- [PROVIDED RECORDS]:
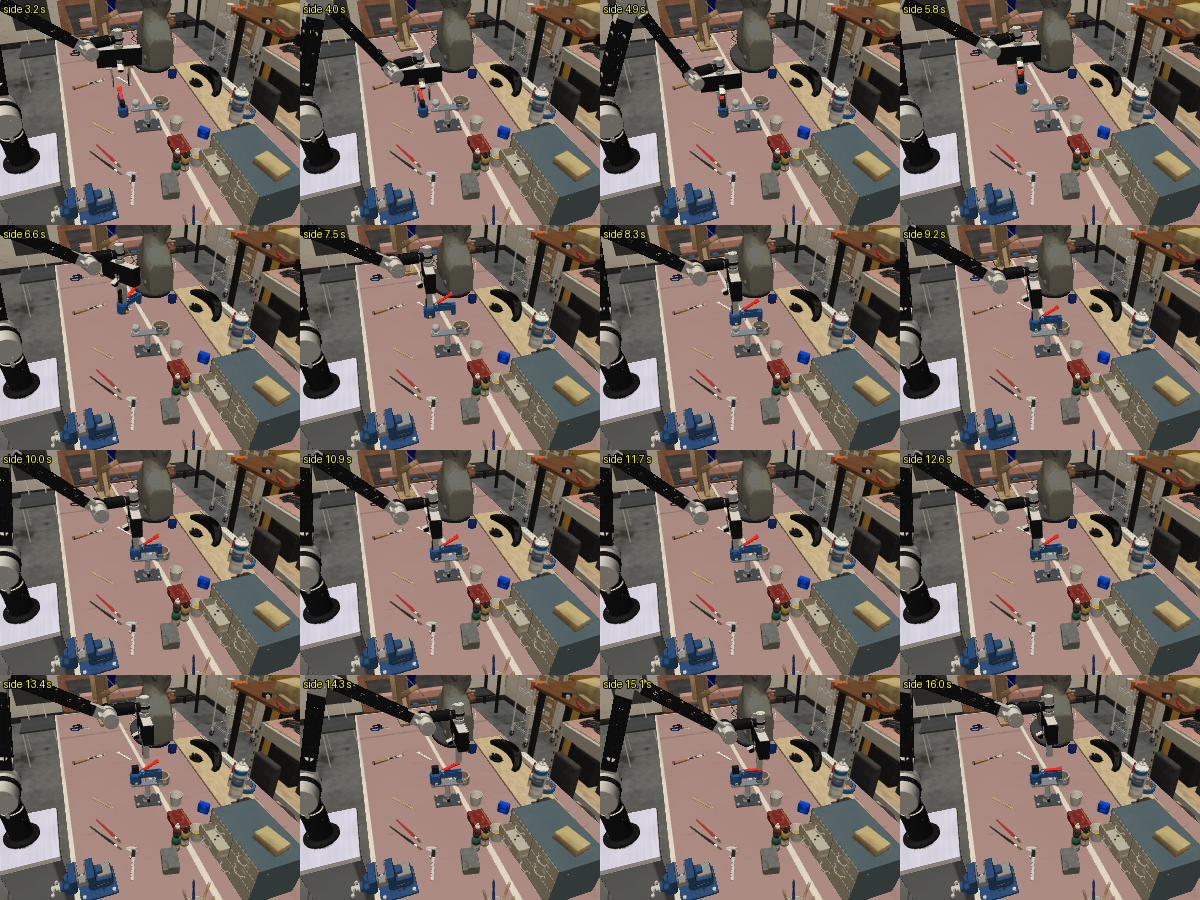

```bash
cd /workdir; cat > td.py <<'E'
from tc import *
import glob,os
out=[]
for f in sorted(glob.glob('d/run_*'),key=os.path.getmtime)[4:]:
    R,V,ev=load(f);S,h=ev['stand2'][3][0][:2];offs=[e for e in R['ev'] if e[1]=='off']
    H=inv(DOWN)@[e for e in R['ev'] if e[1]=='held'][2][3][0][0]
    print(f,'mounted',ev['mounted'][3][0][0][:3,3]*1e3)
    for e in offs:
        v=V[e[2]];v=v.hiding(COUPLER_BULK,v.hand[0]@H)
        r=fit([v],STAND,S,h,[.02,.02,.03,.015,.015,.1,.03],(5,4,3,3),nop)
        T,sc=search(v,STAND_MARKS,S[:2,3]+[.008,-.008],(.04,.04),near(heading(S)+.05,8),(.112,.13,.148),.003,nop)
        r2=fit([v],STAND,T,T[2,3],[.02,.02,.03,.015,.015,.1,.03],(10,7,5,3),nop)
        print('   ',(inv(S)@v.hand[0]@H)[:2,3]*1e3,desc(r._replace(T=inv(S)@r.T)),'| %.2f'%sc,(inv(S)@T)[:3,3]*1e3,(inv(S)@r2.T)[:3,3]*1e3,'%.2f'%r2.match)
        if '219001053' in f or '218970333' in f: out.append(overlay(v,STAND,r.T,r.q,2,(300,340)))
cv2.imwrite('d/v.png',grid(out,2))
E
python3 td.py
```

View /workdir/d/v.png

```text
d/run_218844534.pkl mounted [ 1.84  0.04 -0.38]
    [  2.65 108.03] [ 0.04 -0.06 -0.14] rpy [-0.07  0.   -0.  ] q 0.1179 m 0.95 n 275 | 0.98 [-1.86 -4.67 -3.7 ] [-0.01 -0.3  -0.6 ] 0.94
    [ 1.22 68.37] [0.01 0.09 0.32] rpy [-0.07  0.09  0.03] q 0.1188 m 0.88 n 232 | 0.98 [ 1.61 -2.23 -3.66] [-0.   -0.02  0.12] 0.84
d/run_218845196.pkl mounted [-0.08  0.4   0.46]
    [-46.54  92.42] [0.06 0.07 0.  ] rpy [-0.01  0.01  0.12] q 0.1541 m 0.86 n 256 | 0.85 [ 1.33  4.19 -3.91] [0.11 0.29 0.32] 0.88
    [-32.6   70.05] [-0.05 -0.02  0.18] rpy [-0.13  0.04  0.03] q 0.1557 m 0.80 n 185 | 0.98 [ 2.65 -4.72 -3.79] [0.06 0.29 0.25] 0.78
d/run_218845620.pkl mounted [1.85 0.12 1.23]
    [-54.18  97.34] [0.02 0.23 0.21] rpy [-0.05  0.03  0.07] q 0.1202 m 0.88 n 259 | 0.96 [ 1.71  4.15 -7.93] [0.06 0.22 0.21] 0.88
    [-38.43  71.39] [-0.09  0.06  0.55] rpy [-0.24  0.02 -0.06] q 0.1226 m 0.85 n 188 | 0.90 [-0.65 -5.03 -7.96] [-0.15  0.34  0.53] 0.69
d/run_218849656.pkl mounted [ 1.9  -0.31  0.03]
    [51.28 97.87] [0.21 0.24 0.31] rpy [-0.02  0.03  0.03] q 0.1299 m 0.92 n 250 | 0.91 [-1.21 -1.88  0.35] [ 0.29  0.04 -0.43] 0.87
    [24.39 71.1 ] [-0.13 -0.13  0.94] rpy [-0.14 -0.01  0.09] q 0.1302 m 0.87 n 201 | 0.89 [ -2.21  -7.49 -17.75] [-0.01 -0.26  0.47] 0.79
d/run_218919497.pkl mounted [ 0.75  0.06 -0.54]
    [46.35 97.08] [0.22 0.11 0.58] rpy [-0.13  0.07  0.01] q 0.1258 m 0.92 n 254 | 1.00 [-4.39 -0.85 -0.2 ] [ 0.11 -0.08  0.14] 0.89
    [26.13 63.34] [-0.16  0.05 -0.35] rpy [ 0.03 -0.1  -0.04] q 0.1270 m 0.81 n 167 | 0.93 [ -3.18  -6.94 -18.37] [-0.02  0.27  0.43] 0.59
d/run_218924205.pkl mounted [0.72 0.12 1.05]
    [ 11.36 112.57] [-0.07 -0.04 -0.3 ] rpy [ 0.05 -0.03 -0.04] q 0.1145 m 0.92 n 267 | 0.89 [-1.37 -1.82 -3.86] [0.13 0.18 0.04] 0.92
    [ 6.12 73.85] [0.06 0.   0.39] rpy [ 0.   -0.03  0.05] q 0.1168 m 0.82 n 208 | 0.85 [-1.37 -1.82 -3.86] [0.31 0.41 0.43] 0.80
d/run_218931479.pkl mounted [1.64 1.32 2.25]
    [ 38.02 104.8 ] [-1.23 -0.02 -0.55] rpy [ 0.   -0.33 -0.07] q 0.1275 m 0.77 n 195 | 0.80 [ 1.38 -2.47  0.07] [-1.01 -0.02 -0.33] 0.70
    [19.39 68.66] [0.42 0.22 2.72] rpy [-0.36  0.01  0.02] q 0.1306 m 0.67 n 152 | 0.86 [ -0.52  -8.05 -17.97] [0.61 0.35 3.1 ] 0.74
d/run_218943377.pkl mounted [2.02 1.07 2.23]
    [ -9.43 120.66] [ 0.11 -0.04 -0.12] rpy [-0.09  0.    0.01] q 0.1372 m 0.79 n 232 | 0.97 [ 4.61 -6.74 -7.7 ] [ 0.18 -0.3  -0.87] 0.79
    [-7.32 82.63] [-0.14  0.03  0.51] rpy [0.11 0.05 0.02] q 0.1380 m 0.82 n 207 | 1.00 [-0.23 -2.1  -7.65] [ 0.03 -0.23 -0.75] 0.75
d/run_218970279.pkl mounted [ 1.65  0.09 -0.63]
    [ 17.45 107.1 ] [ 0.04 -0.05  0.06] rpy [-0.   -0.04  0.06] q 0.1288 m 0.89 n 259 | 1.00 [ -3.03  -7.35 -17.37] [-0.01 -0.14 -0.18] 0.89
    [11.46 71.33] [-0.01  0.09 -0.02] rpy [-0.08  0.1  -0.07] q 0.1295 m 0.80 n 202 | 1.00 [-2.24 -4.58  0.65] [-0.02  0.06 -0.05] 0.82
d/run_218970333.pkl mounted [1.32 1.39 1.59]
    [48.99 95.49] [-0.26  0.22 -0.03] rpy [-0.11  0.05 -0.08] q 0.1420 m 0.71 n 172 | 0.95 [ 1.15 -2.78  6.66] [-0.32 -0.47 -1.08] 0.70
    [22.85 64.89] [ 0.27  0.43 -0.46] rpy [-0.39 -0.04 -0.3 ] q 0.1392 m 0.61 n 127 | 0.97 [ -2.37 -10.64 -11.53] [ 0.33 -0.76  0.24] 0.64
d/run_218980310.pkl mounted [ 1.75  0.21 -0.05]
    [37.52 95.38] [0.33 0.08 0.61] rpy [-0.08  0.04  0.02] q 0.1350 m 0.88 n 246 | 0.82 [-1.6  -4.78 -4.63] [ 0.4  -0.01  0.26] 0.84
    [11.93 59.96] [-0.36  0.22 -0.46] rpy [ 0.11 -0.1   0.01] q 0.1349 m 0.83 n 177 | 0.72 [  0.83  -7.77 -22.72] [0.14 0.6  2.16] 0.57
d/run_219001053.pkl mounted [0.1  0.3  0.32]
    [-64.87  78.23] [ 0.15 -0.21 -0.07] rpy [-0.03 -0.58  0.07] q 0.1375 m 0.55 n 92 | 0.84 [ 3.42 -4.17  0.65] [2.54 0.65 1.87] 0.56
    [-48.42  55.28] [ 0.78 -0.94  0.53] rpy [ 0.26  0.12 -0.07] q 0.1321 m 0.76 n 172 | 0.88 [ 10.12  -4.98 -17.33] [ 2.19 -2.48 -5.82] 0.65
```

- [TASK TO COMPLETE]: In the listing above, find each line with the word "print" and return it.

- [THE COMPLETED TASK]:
    print(f,'mounted',ev['mounted'][3][0][0][:3,3]*1e3)
        print('   ',(inv(S)@v.hand[0]@H)[:2,3]*1e3,desc(r._replace(T=inv(S)@r.T)),'| %.2f'%sc,(inv(S)@T)[:3,3]*1e3,(inv(S)@r2.T)[:3,3]*1e3,'%.2f'%r2.match)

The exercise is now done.